Drôle d’initiative que cet album de The Hot Rats. Parce qu’il semble impossible à l’oreille de faire la différence entre Supergrass et The Hot Rats. Parce qu’il intervient au moment où Supergrass (après tout c’est d’eux qu’il s’agit) n’est plus en mesure d’exciter une hype quelconque peu importe la qualité de leurs disques. Parce qu’il pourrait faire croire que le groupe est en panne. Parce qu’un nouvel album est prévu cette année. Parce qu’on n’a pas besoin de jeter un oeil au tracklist pour savoir que Supergrass a le bon goût musical quasi ultime. Parce que Supergrass s’est tellement imprégné de la musique des artistes convoqués sur ‘Turn Ons‘ que les versions Hot Rats sont bien souvent logiquement identiques ou presque aux originaux et de même que le premier est mieux que la suite (Le Parrain, hein…), le livre est mieux que le film (True Blood, hein…), tout le monde sait dans un réflexe très Pavlov que l’originale est mieux que la cover (‘One‘ de U2 par Johnny Cash, hein…).

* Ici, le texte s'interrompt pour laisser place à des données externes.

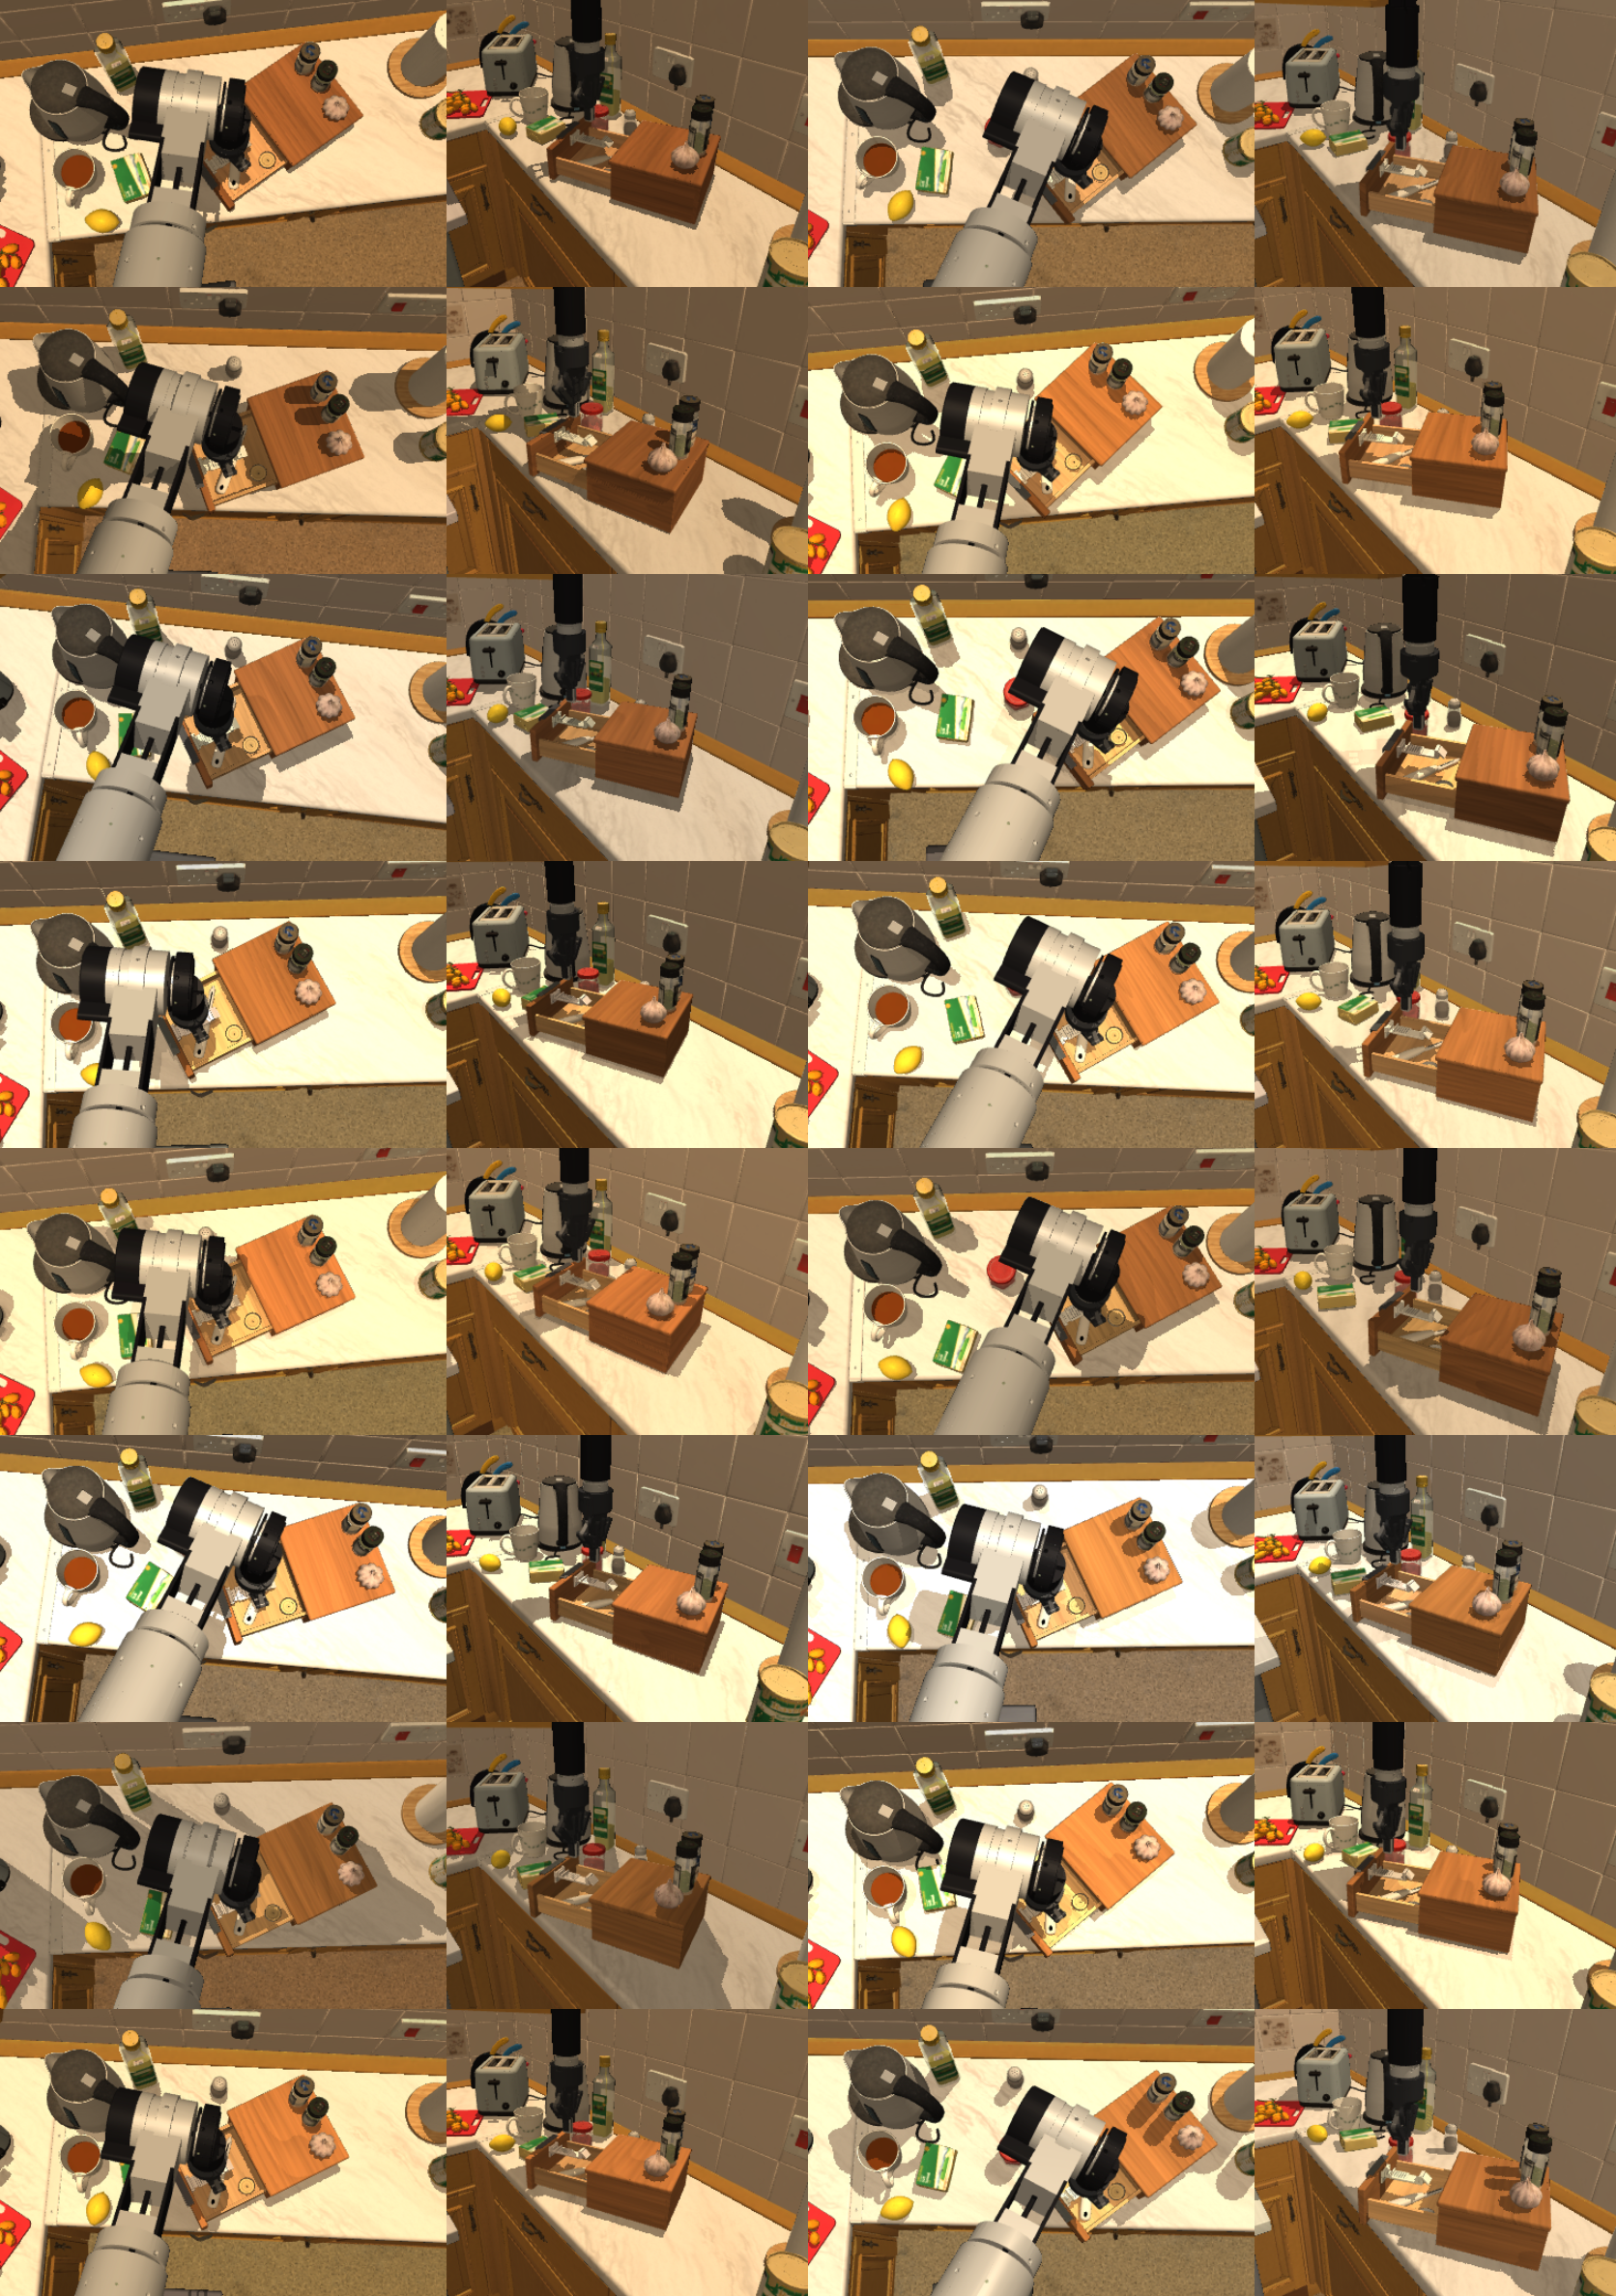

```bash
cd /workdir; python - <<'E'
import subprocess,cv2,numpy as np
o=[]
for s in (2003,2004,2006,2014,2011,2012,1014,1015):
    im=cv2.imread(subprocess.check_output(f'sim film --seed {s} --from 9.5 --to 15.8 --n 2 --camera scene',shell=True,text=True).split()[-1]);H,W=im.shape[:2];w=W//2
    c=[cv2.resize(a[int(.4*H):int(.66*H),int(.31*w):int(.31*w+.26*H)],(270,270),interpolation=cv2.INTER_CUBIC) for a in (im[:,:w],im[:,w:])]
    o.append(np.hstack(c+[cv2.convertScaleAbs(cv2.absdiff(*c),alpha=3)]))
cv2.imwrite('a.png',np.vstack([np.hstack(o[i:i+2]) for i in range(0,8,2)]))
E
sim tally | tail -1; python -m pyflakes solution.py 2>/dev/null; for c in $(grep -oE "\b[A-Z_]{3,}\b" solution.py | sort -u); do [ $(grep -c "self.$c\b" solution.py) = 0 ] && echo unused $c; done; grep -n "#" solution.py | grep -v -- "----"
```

Alors pourquoi on aime ? Parce que comme tous les projets de Supergrass ( ‘Road to Rouen‘, hein…) c’est la légèreté et l’envie de se faire plaisir qui prévaut. Parce que Supergrass a super bon goût et s’écouter un mini juke box de la sorte vaut plus que tous les discours théoriques. Parce que ça joue bien. Parce que ce n’est pas comme si Supergrass s’achetait une virginité ou une crédibilité mélodique sur le dos de mega-tube pour refourguer plus de disques comme l’avait fait en son temps Placebo, après tout on parle ici des auteurs de « Richard III » et « Alright » ce qui au passage est tout de même d’un autre niveau que « Slave to the wage » ou « Nancy boy ». Parce que c’est une récréation sympathique pour eux et donc pour nous, que ça n’a pas d’autres prétentions et qu’on ne voit pas l’intérêt de bouder notre plaisir.